Часто приходится слышать, что момент появления вируса ВИЧ был «идеальным», так как первые случаи заболевания как будто совпали с появлением технологий, необходимых для выявления вируса и быстрой разработки способов его лечения. Очевидно, что это совпадение неслучайно: генетические данные показывают, что вирус ВИЧ перешел от обезьяны к человеку в начале прошлого века, а обнаружен был только в 1981 году, то есть не раньше, чем возникли необходимые лабораторные средства. За большинство язв желудка и гастритов у человека ответственна бактерия Helicobacter pylori, а установить это удалось в силу тех же причин лишь в 1984 году.

Несмотря на очевидный успех в лечении новейших инфекционных заболеваний, ситуация с хроническими (такими как герпес) или возрастзависимыми болезнями впечатляет гораздо меньше. Лекарство, метформин, открытое в начале прошлого века (об этом открытии будет рассказано дальше), хоть и не в состоянии остановить болезнь, до сих пор остается первым средством от диабета 2-го типа. За почти 100 лет исследований так и не удалось получить значительно более эффективного лекарства.

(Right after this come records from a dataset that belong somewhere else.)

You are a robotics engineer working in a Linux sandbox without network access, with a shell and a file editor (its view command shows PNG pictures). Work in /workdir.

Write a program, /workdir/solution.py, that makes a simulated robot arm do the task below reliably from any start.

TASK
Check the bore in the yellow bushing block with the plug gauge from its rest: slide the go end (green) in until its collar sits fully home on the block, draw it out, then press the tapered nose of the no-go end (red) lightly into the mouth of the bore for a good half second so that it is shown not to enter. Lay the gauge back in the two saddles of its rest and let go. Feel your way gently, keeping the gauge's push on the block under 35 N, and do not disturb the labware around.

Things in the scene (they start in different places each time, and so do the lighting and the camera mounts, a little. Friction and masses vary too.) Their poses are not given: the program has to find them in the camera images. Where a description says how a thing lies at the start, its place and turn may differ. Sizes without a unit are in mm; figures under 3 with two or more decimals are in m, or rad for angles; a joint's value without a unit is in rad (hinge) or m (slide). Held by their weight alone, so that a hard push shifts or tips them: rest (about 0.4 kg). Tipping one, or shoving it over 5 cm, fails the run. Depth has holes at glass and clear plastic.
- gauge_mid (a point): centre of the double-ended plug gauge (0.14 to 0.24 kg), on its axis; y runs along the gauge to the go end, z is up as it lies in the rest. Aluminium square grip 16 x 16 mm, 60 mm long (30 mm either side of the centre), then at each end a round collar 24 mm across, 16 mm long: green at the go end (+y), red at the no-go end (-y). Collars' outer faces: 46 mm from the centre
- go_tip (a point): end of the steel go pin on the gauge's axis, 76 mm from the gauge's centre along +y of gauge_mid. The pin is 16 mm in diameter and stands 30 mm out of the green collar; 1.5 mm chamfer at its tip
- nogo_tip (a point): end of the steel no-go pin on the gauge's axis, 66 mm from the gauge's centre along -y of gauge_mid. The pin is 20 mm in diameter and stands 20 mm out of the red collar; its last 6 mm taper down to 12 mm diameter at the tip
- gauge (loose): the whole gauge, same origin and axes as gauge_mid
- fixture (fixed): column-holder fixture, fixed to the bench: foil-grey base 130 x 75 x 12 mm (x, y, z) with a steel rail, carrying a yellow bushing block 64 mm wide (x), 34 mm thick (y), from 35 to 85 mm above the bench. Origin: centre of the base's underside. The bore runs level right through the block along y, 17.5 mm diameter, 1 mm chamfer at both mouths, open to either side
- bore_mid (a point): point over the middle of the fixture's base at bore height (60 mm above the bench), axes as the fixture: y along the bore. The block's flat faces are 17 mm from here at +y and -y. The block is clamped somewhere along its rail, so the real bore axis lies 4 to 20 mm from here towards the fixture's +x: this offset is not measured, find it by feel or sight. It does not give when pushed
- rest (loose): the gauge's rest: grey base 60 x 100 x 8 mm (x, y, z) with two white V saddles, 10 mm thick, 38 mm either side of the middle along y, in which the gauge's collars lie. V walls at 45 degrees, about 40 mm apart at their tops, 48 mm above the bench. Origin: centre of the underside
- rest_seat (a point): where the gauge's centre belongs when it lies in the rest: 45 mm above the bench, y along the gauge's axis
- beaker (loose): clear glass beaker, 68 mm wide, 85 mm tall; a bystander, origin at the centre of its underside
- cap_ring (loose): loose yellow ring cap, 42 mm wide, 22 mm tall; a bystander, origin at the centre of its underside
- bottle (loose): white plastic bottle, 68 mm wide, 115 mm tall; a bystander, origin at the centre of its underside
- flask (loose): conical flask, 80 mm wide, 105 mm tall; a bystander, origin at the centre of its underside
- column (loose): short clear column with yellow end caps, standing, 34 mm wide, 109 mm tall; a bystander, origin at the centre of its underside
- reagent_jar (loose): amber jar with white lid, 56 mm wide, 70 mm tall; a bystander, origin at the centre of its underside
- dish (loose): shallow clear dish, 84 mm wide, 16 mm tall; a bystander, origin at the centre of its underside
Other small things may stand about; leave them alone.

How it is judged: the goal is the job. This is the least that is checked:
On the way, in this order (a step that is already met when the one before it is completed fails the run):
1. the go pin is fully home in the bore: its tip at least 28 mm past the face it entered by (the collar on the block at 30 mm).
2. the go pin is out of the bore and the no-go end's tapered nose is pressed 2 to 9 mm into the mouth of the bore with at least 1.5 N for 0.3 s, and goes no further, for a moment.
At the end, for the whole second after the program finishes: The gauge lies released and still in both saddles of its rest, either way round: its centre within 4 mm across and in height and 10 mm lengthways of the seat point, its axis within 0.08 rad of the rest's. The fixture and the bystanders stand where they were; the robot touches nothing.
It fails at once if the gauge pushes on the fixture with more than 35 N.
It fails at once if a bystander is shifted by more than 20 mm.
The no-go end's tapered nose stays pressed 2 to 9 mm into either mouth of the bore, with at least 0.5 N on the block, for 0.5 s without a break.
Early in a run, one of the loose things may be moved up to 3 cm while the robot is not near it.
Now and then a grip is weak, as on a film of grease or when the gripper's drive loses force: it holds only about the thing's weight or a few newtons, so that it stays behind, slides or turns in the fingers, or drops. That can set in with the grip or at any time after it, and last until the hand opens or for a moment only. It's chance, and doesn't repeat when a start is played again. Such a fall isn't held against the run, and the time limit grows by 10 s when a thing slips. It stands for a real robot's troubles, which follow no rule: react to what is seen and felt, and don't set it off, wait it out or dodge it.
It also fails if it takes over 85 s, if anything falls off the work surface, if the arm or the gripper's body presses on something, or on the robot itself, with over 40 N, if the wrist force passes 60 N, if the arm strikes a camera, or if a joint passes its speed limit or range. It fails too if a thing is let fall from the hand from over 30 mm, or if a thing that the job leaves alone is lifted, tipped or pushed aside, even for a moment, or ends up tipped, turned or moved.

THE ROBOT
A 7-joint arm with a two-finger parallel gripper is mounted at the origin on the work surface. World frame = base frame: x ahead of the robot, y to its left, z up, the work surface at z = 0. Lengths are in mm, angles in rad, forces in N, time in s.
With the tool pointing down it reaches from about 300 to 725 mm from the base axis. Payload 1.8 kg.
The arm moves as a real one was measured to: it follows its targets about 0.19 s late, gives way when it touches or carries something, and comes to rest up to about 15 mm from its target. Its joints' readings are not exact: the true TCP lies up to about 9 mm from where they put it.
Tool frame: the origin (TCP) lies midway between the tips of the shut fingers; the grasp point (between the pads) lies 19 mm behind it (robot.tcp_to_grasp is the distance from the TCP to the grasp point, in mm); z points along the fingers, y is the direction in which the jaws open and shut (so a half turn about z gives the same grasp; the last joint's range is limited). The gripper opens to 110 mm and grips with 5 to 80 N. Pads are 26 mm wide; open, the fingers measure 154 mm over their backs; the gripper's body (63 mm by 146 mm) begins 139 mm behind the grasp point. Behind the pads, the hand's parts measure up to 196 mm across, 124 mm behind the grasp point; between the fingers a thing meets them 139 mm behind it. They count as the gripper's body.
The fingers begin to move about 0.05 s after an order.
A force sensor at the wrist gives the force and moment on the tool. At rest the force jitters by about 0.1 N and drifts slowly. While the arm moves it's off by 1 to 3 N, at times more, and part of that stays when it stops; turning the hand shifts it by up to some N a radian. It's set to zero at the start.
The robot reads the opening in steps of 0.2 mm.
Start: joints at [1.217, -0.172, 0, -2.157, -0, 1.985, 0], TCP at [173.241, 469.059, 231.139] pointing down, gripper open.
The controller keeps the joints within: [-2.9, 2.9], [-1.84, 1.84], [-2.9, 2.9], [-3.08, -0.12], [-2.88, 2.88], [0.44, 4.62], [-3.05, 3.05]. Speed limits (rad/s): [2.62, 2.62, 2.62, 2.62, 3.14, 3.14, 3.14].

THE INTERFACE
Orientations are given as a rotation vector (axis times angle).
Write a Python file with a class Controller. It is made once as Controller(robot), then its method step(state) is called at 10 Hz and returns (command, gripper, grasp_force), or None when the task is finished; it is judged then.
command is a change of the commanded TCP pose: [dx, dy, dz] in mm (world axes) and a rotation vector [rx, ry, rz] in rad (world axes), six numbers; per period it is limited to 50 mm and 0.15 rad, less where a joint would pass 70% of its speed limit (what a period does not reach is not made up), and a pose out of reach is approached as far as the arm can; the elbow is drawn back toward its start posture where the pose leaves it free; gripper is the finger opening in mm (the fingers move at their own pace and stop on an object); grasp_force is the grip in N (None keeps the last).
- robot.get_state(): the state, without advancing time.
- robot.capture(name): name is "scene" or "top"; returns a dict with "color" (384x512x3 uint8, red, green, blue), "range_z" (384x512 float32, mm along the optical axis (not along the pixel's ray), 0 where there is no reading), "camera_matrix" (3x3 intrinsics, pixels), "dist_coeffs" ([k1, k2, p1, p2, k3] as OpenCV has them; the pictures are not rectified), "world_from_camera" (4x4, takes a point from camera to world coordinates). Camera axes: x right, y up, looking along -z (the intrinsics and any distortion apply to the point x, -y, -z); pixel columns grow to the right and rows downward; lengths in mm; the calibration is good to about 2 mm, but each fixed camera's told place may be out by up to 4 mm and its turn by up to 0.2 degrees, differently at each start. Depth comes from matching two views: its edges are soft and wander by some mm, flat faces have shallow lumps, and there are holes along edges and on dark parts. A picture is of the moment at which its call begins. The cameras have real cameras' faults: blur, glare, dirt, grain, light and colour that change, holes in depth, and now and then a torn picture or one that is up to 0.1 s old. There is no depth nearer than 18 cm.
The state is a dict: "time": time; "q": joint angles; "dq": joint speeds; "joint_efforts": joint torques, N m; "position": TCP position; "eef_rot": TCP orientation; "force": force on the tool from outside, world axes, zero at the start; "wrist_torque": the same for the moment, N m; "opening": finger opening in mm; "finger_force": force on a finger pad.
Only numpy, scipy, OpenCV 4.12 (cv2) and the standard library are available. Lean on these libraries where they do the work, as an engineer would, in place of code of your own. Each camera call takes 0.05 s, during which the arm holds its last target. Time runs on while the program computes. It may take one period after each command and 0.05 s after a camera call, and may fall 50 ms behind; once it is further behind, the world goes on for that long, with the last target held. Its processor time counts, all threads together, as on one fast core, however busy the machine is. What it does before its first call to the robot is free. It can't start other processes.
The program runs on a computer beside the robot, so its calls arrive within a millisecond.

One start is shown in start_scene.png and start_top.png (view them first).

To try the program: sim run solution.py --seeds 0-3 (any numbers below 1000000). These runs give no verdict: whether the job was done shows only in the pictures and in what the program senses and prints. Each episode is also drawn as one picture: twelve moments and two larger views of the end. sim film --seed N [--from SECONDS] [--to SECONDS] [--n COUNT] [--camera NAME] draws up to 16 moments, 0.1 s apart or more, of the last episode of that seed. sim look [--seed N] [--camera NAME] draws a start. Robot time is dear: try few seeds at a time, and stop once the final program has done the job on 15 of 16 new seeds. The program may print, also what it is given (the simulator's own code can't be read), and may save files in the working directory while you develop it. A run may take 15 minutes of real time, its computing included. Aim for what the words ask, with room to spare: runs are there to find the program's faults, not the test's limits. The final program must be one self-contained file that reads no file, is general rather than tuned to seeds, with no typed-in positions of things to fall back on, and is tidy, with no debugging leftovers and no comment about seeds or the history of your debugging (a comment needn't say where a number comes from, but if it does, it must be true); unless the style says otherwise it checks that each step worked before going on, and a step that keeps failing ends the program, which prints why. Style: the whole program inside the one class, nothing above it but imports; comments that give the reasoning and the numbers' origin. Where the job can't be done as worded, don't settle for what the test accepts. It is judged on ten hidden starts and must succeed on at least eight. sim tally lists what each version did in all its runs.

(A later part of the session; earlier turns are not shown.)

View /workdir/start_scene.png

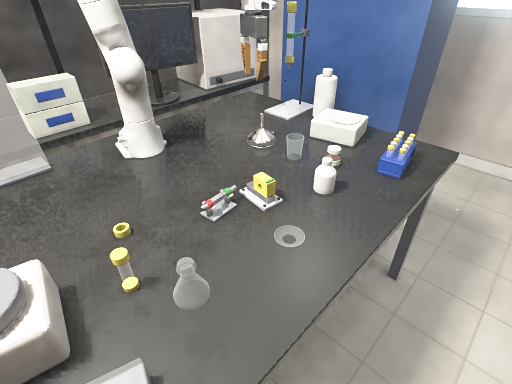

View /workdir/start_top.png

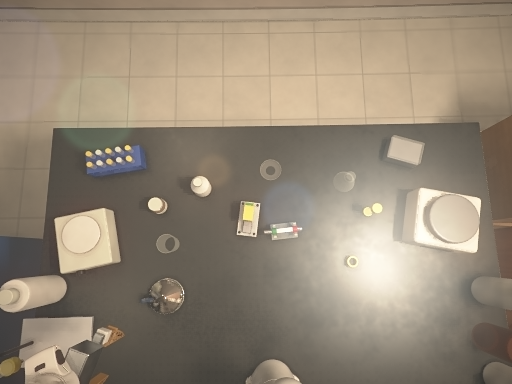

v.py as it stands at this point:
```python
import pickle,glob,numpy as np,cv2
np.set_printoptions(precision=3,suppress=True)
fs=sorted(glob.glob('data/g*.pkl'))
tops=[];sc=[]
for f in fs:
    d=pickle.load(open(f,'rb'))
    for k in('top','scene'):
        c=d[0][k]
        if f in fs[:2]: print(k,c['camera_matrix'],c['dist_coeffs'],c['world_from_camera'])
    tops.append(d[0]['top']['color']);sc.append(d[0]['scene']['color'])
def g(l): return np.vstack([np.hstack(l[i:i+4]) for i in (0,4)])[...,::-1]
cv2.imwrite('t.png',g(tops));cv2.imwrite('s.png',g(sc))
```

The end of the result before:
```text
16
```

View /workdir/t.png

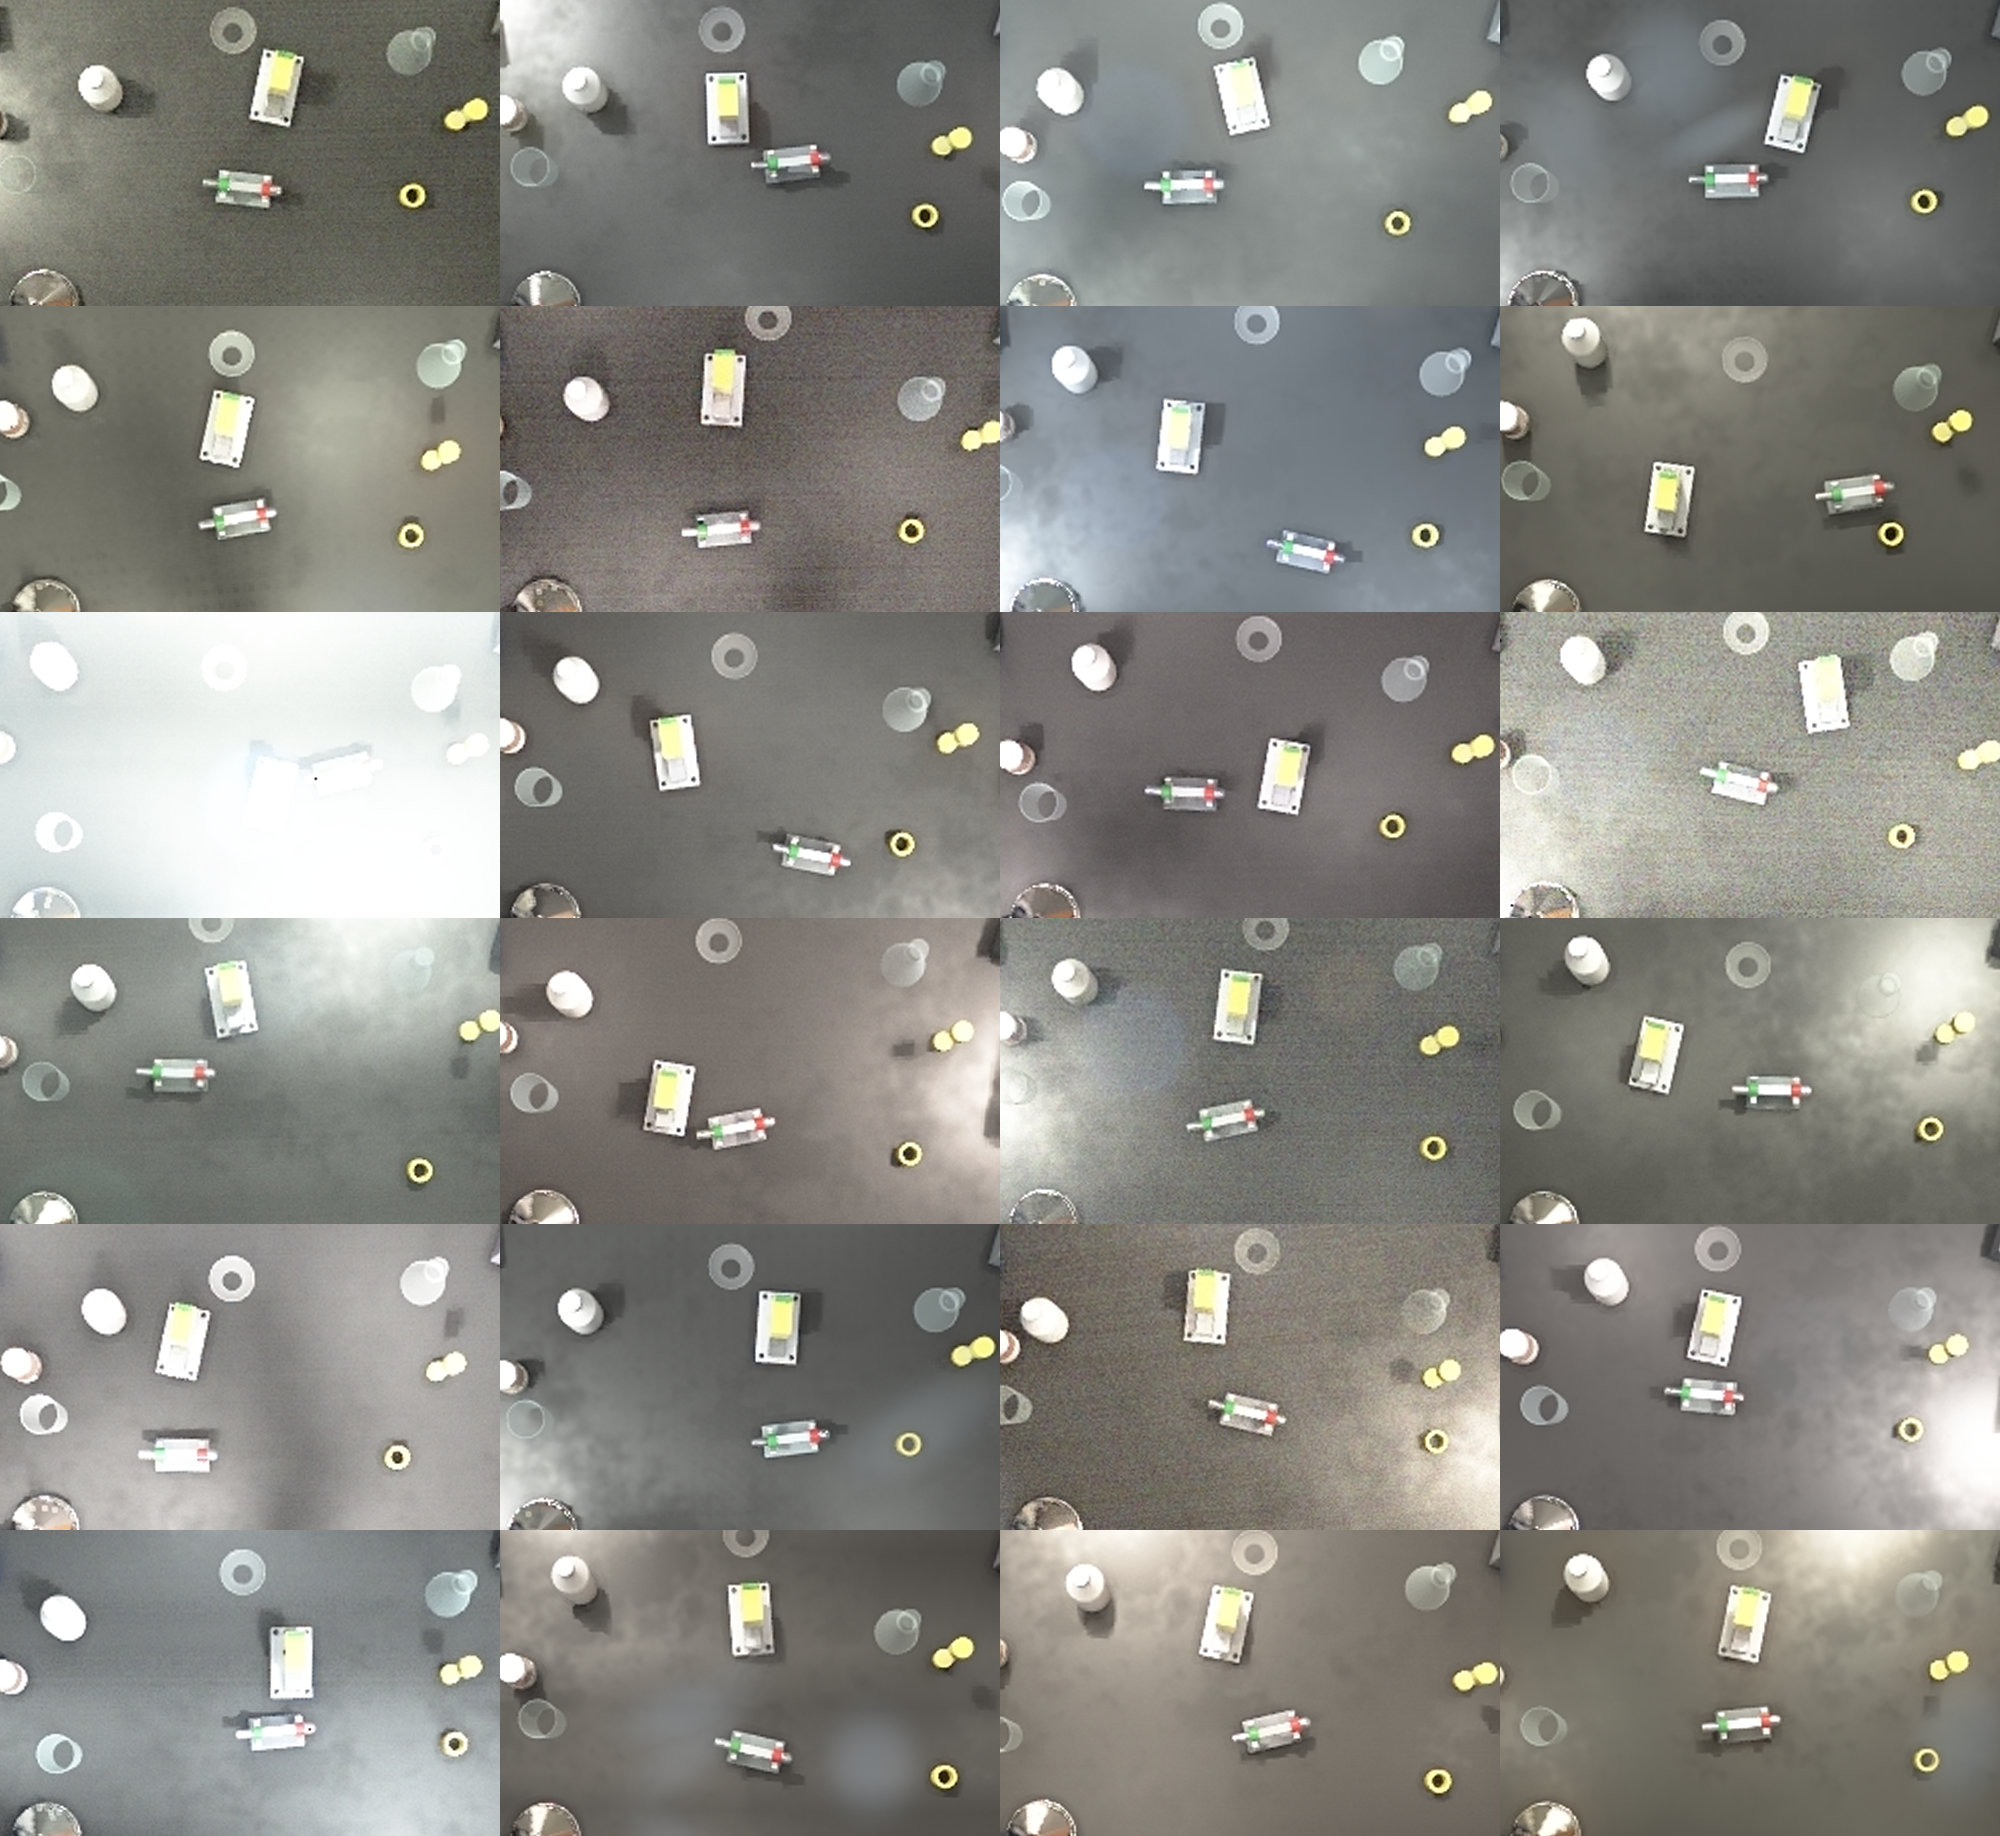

Очевидной трудностью при лечении хронических болезней является само время. Раз болезни развиваются очень медленно, лабораторно проверять биологические гипотезы о связи тех или иных молекулярных механизмов с ходом течения болезни крайне сложно. Характерный лабораторный эксперимент «в пробирке» длится часы (если это биохимические исследования) и сутки (если это исследование на клеточной культуре). Последующие исследования на животных, чаще всего на мышах, длятся месяцы, в то время как лекарства от диабета предлагается принимать пожизненно, то есть десятки лет.

https://t.me/medicina_free

Второй проблемой оказывается отсутствие надежных модельных организмов. Мышь живет около двух лет и обычно умирает от рака, просто не успевая заболеть, например, атеросклерозом. А именно болезни, связанные с состоянием сосудов, возглавляют печальный рейтинг причин смерти у человека. Несмотря на хорошие результаты лекарственных препаратов в моделях болезни Альцгеймера на мышах, ни одно клиническое исследование в этой области еще не стало успешным.

Мыши крайне неохотно делятся своим богатым внутренним миром с исследователями: грызунам трудно поставить диагноз, а значит, и проверить эффективность лекарств против депрессии и аутизма. Кандидатов в лекарственные средства против психических расстройств, таких как шизофрения, невозможно оценивать на клеточной культуре. Целое не равно сумме своих частей, а потому старение таких сложных организмов, как млекопитающие, не сводится к клеточным моделям старения (например, репликативному старению фибробластов — клеток соединительной ткани).

И наконец, в увеличении времени разработки новых препаратов можно винить и редукционизм — стремление упрощать поведение сложной системы до уровня составных элементарных процессов. Вплоть до 1990-х годов специалисты зачастую сразу испытывали экспериментальные препараты на животных. В последнее время новые лекарства тестируются сначала в биохимических и клеточных экспериментах. Неудивительно, что временная дистанция между первоначальной гипотезой и ожидаемым эффектом становится еще больше, а потому и вероятность успешного прохождения всех стадий клинических исследований и последующей регистрации уменьшается.

В обзоре103 компании AstraZeneca от 2014 года основной причиной неудач клинических исследований заявлено отсутствие эффективности. Все технические и регуляторные проблемы представляются преодолимыми, в то время как ключевые решения, принимаемые в самом начале проекта, приводят лишь к тому, что спустя длительное время выясняется (когда уже потрачены десятки миллионов долларов) ошибочность первоначальной биологической гипотезы.